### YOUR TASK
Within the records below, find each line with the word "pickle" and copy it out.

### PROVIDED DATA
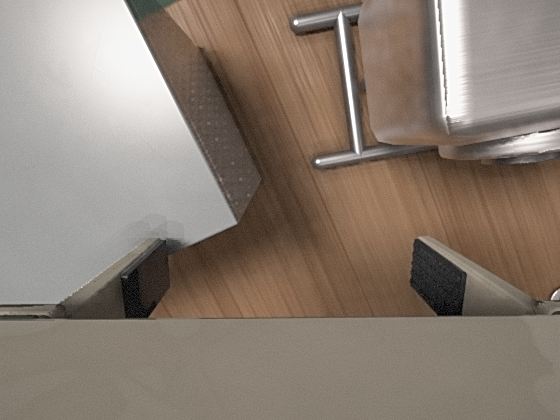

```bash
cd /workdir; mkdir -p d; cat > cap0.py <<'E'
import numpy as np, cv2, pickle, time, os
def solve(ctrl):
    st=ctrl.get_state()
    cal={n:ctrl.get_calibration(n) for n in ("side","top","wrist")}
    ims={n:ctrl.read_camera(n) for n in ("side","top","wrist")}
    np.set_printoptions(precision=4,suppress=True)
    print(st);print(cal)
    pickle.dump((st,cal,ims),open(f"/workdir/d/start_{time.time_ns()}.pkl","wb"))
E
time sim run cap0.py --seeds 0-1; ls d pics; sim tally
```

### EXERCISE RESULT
import numpy as np, cv2, pickle, time, os
    pickle.dump((st,cal,ims),open(f"/workdir/d/start_{time.time_ns()}.pkl","wb"))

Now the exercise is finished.